The MHRA’s Science and Research group is now one of just four centers around the world chosen to manage WHO’s biological reference preparations.
These are special tools used to make sure medicines like vaccines are safe, effective, and consistent in quality everywhere.
The new designation, announced on April 9, will last four years. During this time, MHRA will help create and supply global reference materials, carry out scientific research, and support WHO’s regional offices with technical advice and training.
“Biological medicines are becoming more important in healthcare. As the UK’s medicines regulator, it’s our job to make sure these medicines meet quality standards,” said Nicola Rose, the MHRA’s interim executive director for science and research.

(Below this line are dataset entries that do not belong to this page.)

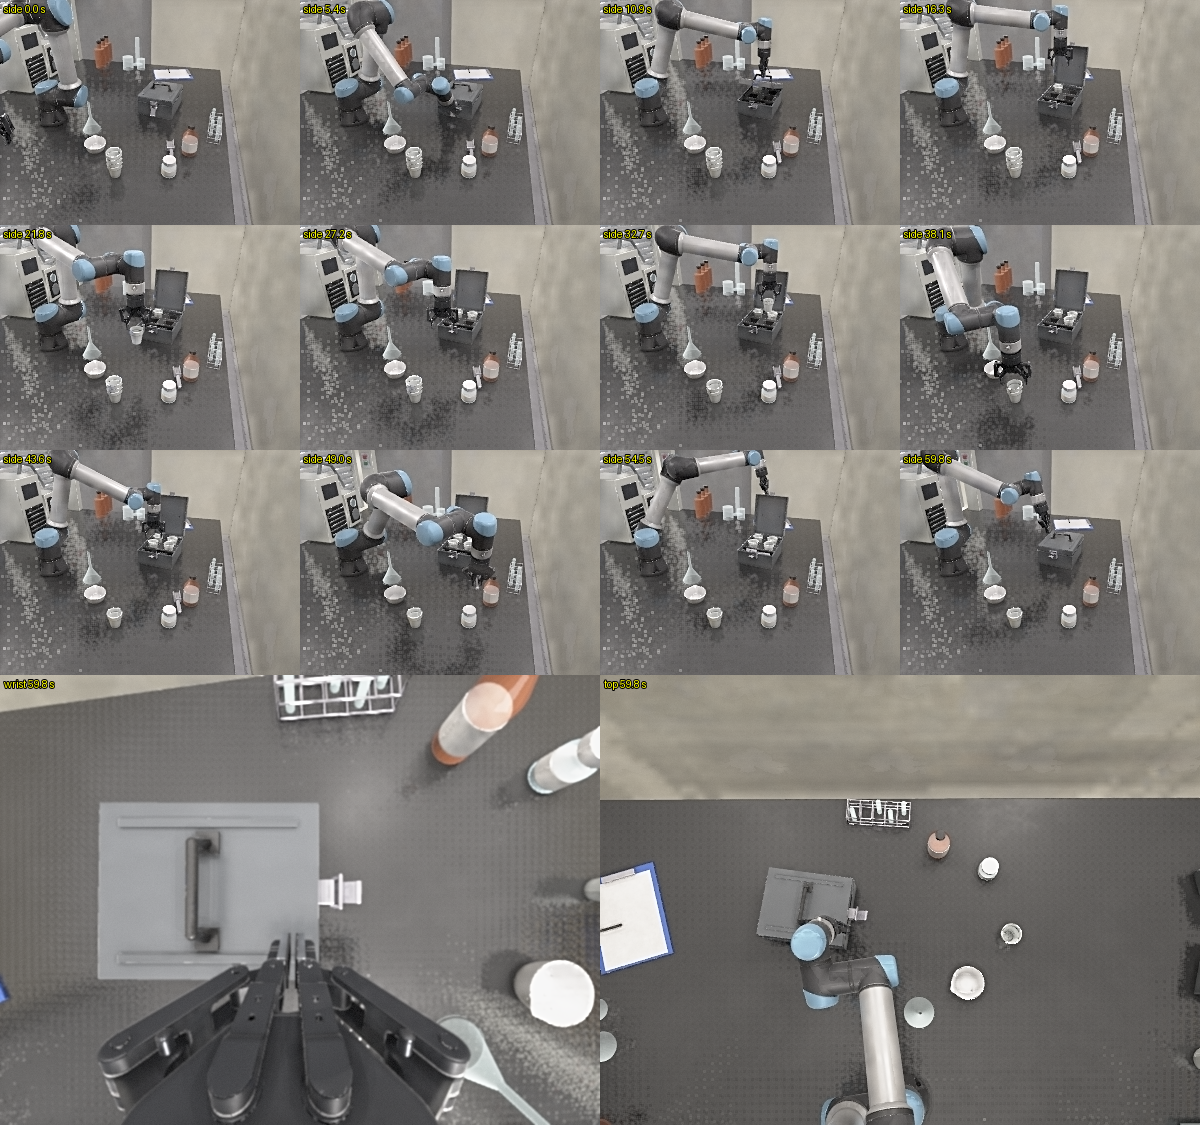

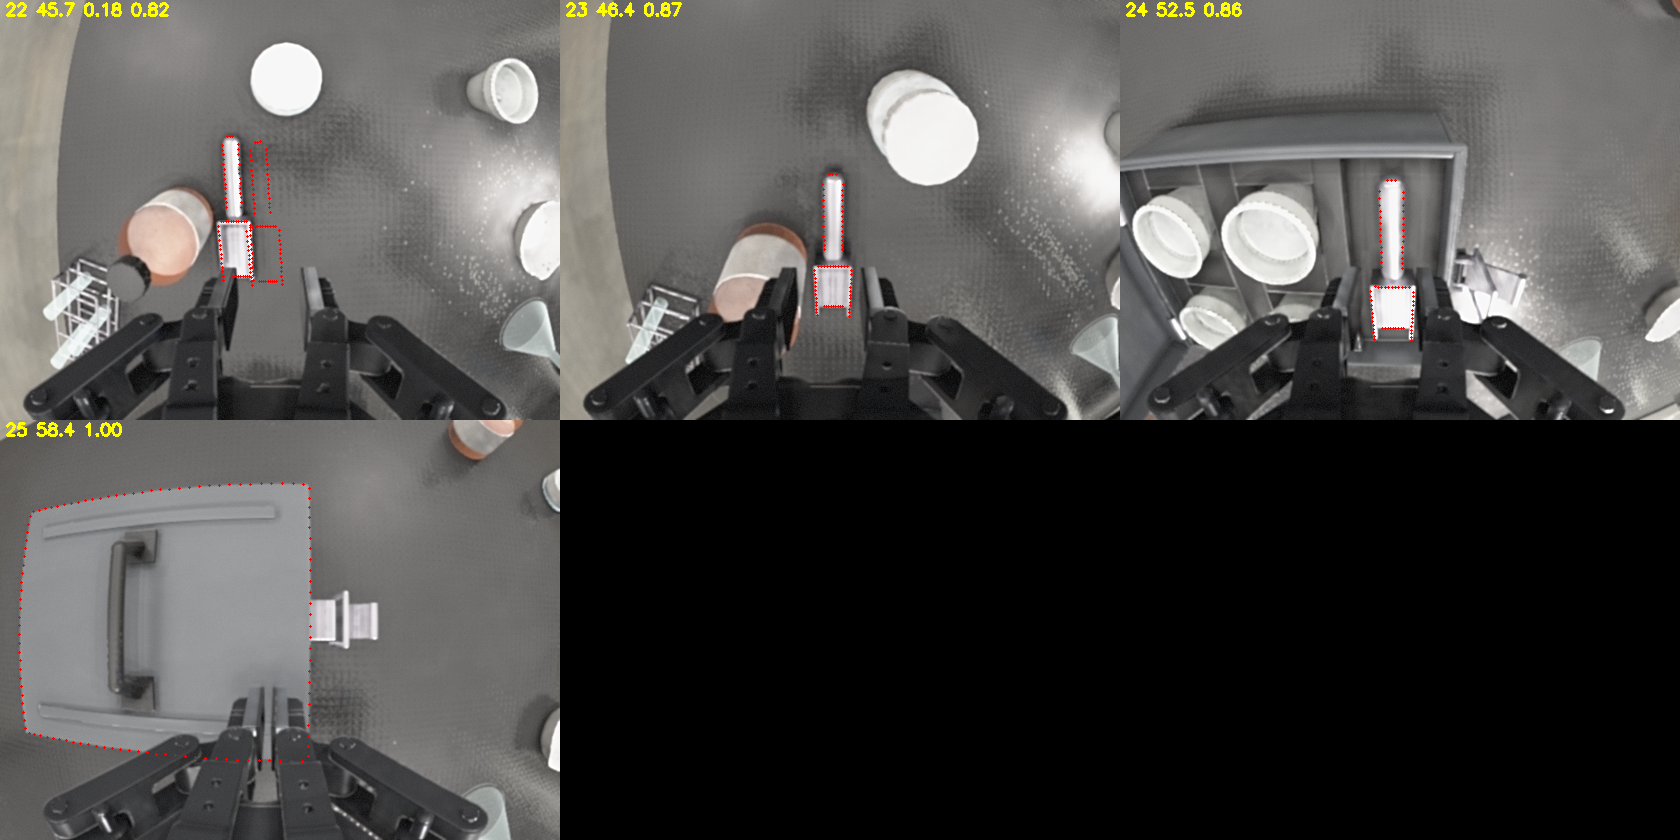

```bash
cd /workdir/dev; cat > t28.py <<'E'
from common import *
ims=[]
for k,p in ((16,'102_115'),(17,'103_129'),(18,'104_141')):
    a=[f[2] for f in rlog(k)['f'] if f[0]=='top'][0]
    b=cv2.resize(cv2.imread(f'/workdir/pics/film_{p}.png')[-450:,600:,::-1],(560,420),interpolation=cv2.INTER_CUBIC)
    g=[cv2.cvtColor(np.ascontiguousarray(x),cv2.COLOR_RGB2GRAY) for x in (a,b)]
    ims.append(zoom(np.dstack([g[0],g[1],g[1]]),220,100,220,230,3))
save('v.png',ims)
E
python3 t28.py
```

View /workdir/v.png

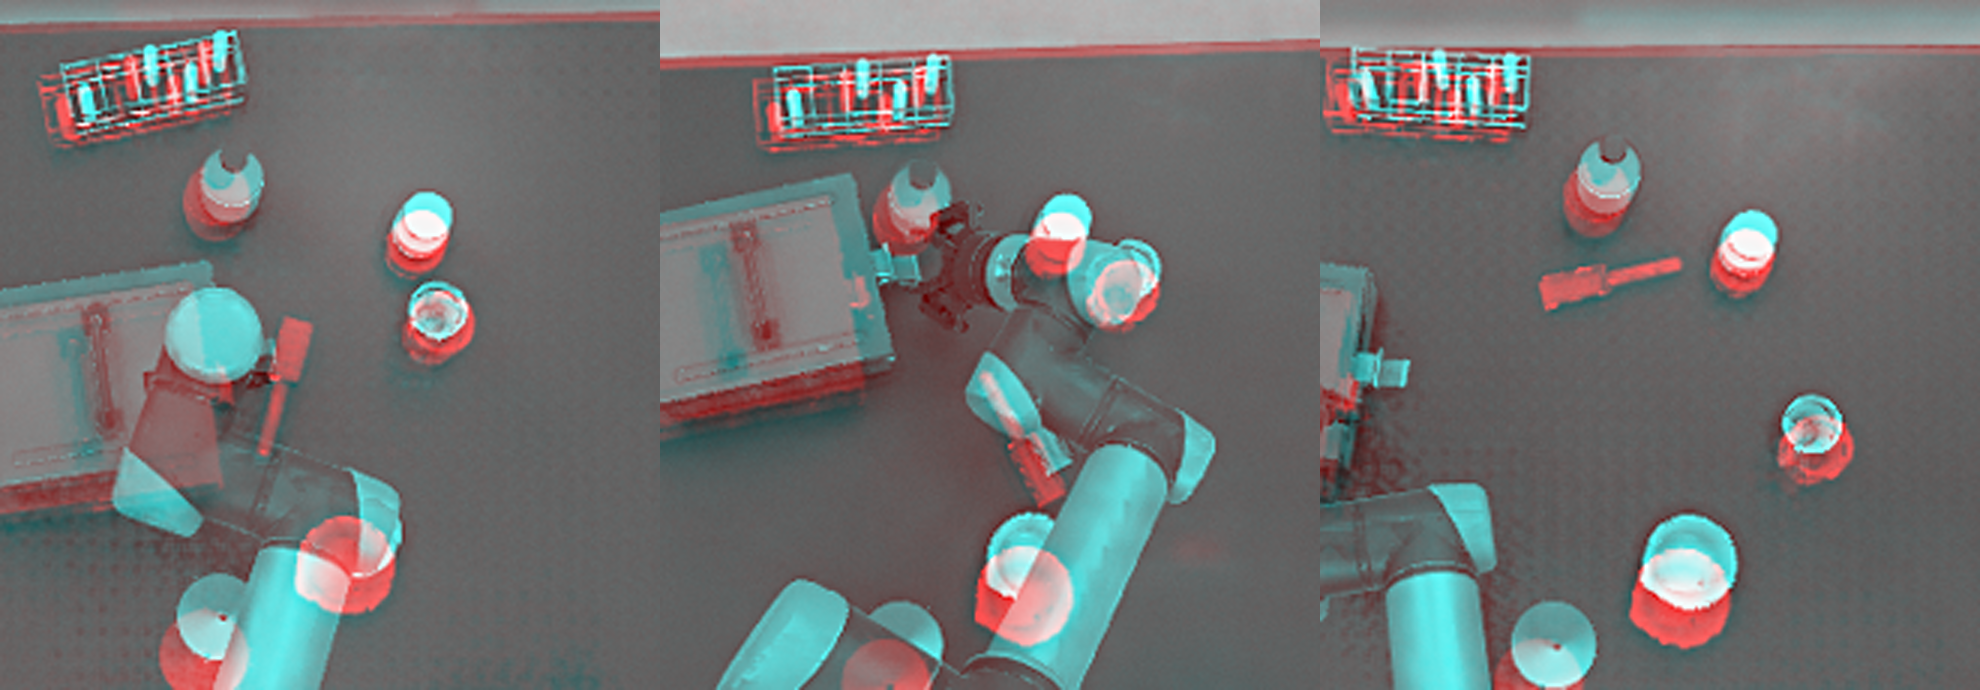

This announcement comes at a time of major changes in global health partnerships. In January 2025, U.S. President Donald Trump signed an executive order pulling the United States out of the WHO.
This order immediately ended cooperation between the WHO and key U.S. agencies, including the Centers for Disease Control and Prevention (CDC).
The decision has had wide-reaching effects. American experts working at WHO were called back home, and funding for many health programs was frozen.
The CDC and the National Institute of Allergy and Infectious Diseases (NIAID) have been told to stop working on WHO-related projects.
Before the withdrawal, the CDC helped manage important WHO lab standards, including research on smallpox. Now, the future of these efforts is uncertain.
Additionally, the U.S. Agency for International Development (USAID) has been shut down, putting global health programs for diseases like HIV, malaria, and tuberculosis at risk.
These programs provided critical support to developing countries where such diseases are still widespread.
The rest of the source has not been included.